Here are breathing tips to calm you down when you’re feeling anxious.

Illustration of waves
 
  • Try breathing in through your nose and deep into your stomach. This is a stomach breathing style, when on the inhale, your belly expands, not just your chest. This promotes calm more than the chest breathing style. Breathing through your nose also kicks in your body’s automatic calming response. Imagine you’re filling your belly with air when you inhale, then empty your stomach of air when you exhale.
  • Try this calming breathing style:

            1)  Ensure that you’re sitting comfortably.

            2)  Inhale through your nose slowly, for 4 seconds.

            3)  Hold your breath for 2 seconds.

            4)  Exhale through your nose slowly, for 6 seconds.

            5)  Pause for a bit, before breathing in again.
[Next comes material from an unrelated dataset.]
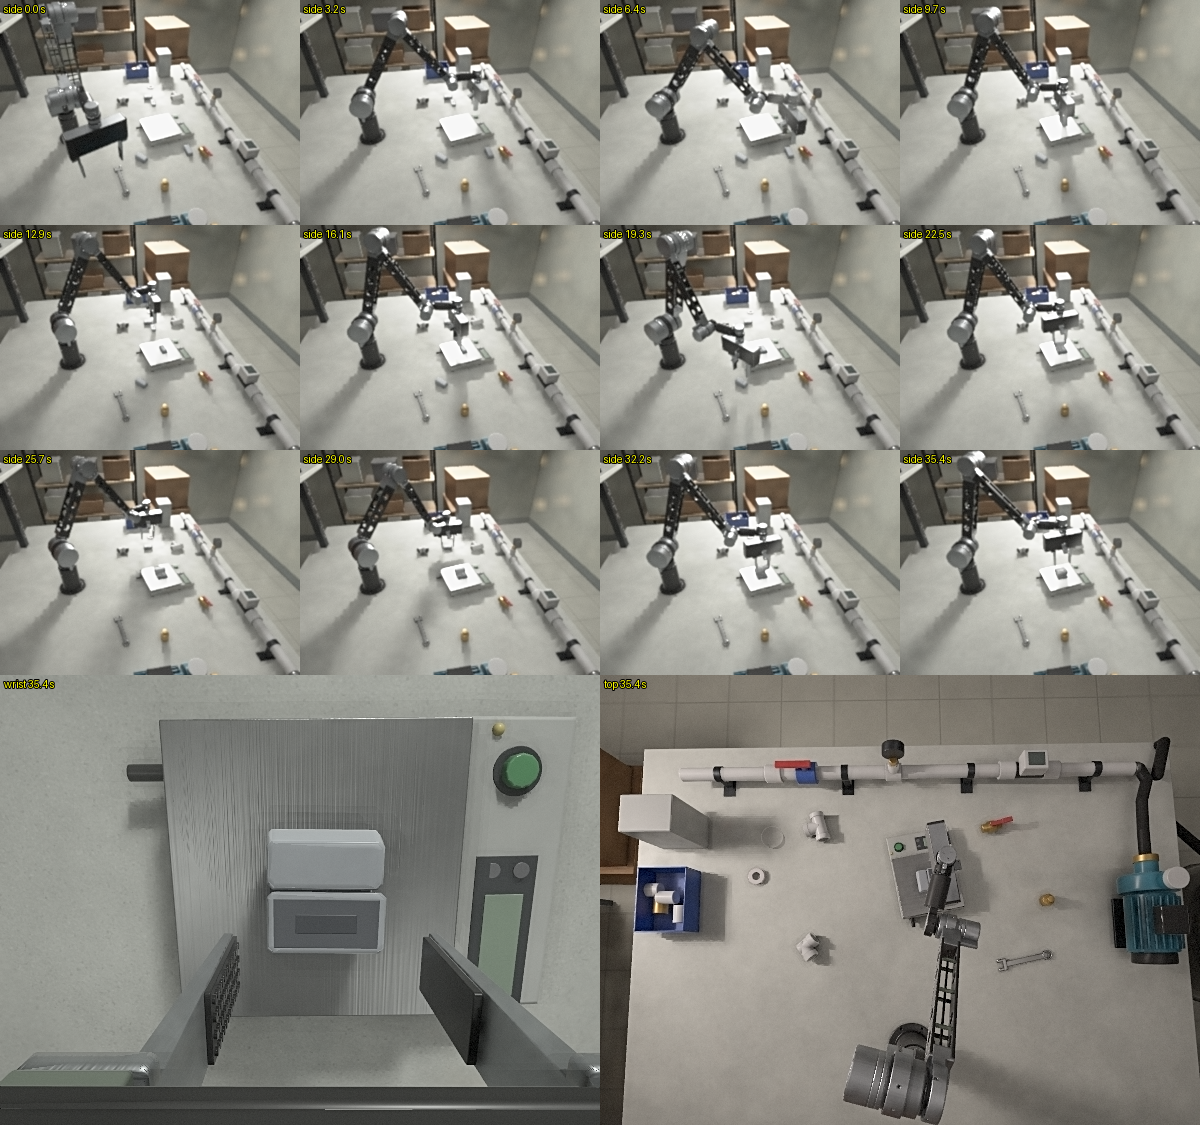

  • Try and practice this calming breathing style once or twice a day. Find time in the day when you won’t be distracted to practice this breathing style. In time, you’ll find that your regular breathing rate will calm down to normal and will reduce your general level of anxiety. With enough practice, it can also help reduce your level of anxiety when you’re in a stressful situation.
 

Why our breath is our doorway to anxiety or calm.
 

Illustration of wind
 
  • Our breathing affects our physical state. Changes in our breathing directly affect our bodies. For example, when we’ve had a fright, we breathe faster, which in turn makes us feel breathless, light-headed or feel tingly.
     
  • If our breathing is in balance, we feel more in balance too. Our bodies need a balance of oxygen and carbon dioxide. Our body takes the oxygen it needs and releases carbon dioxide through our breath. This balance is maintained through the speed and depth of our breath.
     
  • If we breathe too fast, we may take in more oxygen than what we need. Faster breathing is helpful when we’re exercising, as our bodies need more oxygen at this time. But when we’re anxious and our breathing speeds up, our bodies take in more oxygen than it needs. This causes symptoms like dizziness, light-headedness, confusion, blurred vision, breathlessness, numbness, cold clammy hands and muscle stiffness.
     
  • Continuous overbreathing can leave us feeling exhausted or ‘on edge’. This makes us even more likely to respond to stress with anxiety, fright or panic, and continue the cycle of overbreathing and anxiety.
     
  • Gaining control over our breath can help stop anxiety. Just as overbreathing can affect our bodies in a negative way, being able to control our breath by slowing it down and deepening it can calm us down.
 
“Feelings come and go like clouds in a windy sky. Conscious breathing is my anchor.”
— Thich Nhat Hanh
“If you want to conquer the anxiety of life, live in the moment, live in the breath.”